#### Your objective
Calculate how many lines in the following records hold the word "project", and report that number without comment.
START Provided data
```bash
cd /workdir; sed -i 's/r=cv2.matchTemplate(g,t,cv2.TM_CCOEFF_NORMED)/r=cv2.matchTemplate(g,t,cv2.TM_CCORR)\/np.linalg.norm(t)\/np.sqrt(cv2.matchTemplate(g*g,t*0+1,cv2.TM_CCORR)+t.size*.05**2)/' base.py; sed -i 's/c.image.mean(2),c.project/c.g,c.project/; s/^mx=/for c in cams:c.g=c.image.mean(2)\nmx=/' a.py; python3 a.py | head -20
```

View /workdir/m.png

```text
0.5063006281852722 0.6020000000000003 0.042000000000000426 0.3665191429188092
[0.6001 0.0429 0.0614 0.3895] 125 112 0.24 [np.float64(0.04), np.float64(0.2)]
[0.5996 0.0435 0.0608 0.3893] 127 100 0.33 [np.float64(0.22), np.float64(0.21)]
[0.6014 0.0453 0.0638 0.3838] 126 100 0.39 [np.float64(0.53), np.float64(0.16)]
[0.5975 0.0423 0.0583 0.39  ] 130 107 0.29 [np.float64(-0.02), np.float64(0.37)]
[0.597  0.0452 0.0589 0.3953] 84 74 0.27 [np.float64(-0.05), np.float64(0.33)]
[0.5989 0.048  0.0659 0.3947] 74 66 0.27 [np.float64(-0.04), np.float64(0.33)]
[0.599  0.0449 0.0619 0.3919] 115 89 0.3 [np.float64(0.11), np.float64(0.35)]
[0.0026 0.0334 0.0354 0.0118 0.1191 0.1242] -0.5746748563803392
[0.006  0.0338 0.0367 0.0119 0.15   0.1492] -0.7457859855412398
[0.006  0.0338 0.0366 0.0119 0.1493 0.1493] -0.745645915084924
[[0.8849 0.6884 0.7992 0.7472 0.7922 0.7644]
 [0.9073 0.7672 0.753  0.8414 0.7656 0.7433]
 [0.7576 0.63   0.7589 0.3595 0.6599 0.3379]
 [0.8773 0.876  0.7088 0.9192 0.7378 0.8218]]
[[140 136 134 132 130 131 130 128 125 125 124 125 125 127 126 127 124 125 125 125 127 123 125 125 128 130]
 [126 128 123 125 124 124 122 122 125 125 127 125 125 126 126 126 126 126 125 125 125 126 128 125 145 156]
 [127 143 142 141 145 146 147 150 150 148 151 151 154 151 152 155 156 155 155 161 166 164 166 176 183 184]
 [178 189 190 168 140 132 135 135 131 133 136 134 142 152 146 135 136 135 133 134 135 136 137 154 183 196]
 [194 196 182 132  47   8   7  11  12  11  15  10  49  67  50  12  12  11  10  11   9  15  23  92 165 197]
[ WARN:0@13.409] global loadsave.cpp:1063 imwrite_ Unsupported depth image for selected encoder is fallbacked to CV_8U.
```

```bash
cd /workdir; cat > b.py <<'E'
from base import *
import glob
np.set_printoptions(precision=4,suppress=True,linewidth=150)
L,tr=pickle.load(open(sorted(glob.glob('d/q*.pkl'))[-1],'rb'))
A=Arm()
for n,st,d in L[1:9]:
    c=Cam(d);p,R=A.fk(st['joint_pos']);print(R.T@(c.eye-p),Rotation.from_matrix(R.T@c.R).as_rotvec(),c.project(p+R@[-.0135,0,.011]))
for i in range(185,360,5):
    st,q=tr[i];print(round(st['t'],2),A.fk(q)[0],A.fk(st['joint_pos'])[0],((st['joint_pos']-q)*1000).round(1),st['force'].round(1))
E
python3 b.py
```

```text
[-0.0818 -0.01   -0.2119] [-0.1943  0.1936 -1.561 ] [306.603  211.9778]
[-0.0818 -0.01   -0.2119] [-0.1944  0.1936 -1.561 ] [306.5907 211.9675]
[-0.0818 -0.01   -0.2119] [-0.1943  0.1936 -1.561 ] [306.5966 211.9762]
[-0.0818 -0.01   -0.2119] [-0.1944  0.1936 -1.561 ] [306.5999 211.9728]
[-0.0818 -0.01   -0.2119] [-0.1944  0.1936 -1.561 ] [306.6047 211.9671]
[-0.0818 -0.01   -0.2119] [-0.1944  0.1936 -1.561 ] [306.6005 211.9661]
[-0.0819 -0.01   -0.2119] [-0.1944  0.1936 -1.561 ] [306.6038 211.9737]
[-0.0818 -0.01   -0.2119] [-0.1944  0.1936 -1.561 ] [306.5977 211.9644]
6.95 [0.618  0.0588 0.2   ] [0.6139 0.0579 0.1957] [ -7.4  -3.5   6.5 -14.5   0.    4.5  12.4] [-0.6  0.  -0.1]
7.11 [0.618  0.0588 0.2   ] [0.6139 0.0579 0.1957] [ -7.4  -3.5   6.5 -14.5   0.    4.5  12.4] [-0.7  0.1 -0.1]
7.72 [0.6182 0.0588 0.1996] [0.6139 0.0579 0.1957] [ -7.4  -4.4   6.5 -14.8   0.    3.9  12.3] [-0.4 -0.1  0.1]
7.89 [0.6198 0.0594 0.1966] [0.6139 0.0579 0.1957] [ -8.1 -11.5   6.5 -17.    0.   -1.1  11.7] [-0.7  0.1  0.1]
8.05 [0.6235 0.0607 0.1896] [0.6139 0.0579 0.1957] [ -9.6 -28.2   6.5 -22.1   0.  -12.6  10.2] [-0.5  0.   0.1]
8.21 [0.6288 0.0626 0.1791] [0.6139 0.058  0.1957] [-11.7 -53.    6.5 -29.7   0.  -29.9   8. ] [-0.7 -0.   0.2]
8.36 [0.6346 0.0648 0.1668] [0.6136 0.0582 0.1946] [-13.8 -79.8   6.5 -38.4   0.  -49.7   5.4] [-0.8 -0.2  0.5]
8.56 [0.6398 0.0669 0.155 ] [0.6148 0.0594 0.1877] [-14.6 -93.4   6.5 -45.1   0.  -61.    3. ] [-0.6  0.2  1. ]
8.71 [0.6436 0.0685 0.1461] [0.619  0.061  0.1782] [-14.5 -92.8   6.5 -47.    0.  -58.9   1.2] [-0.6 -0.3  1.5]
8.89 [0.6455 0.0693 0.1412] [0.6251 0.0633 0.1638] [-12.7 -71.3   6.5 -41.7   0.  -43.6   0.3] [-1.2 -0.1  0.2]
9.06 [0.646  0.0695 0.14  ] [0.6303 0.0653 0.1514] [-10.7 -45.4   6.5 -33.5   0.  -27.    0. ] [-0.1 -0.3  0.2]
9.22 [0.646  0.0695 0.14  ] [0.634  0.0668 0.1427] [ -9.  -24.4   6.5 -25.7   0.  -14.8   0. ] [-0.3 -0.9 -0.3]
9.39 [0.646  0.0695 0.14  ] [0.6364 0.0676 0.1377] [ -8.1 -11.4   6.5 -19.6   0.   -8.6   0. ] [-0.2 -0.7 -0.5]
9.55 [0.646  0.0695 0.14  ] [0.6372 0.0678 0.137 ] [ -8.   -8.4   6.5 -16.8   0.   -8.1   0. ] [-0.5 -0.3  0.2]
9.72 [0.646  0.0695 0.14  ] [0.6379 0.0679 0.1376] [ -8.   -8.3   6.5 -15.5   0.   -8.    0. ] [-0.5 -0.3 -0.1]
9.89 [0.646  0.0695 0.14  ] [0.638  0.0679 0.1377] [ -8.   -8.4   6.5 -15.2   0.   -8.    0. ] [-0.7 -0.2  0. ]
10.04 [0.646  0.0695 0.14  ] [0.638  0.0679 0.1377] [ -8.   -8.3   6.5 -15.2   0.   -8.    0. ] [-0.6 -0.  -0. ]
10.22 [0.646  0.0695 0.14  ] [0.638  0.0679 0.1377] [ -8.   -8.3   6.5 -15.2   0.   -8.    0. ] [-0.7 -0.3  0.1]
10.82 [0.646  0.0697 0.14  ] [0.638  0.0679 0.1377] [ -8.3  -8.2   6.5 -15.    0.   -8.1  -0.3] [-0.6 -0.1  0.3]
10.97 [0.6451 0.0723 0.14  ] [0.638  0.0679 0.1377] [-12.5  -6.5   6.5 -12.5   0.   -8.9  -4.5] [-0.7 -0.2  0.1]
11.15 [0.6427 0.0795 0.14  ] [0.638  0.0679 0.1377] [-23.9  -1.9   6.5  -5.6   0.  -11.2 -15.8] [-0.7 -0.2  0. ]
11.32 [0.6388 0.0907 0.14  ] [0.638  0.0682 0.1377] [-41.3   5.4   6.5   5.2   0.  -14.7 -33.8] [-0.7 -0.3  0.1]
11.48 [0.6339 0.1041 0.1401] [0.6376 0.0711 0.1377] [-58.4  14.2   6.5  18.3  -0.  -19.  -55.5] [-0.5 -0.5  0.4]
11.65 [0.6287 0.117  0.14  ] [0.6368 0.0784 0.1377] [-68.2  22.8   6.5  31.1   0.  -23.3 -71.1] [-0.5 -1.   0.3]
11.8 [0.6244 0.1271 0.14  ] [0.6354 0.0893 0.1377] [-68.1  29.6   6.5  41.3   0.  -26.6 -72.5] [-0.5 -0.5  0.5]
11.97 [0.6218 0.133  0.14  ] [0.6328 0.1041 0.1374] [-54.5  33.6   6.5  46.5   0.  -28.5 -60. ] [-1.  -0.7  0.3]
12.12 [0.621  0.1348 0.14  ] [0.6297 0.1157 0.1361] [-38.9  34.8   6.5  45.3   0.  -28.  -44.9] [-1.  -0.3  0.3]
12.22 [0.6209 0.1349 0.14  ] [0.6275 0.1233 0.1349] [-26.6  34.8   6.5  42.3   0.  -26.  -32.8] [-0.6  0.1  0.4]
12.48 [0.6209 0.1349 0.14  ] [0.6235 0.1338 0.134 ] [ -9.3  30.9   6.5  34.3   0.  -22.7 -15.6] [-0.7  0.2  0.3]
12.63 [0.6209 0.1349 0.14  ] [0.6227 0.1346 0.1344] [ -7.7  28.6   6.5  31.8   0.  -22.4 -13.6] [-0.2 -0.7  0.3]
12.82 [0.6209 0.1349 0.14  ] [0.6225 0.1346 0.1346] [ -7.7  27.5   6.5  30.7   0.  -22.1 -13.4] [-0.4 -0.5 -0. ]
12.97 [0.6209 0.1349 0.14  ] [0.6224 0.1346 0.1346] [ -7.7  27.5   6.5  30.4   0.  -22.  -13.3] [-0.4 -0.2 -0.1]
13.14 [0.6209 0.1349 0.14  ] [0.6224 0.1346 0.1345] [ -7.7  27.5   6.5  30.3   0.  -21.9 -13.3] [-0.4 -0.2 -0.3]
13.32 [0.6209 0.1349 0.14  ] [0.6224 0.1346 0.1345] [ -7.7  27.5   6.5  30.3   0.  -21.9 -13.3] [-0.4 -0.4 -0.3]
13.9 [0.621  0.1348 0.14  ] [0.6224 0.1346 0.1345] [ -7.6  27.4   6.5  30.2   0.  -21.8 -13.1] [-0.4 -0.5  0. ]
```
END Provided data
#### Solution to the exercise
2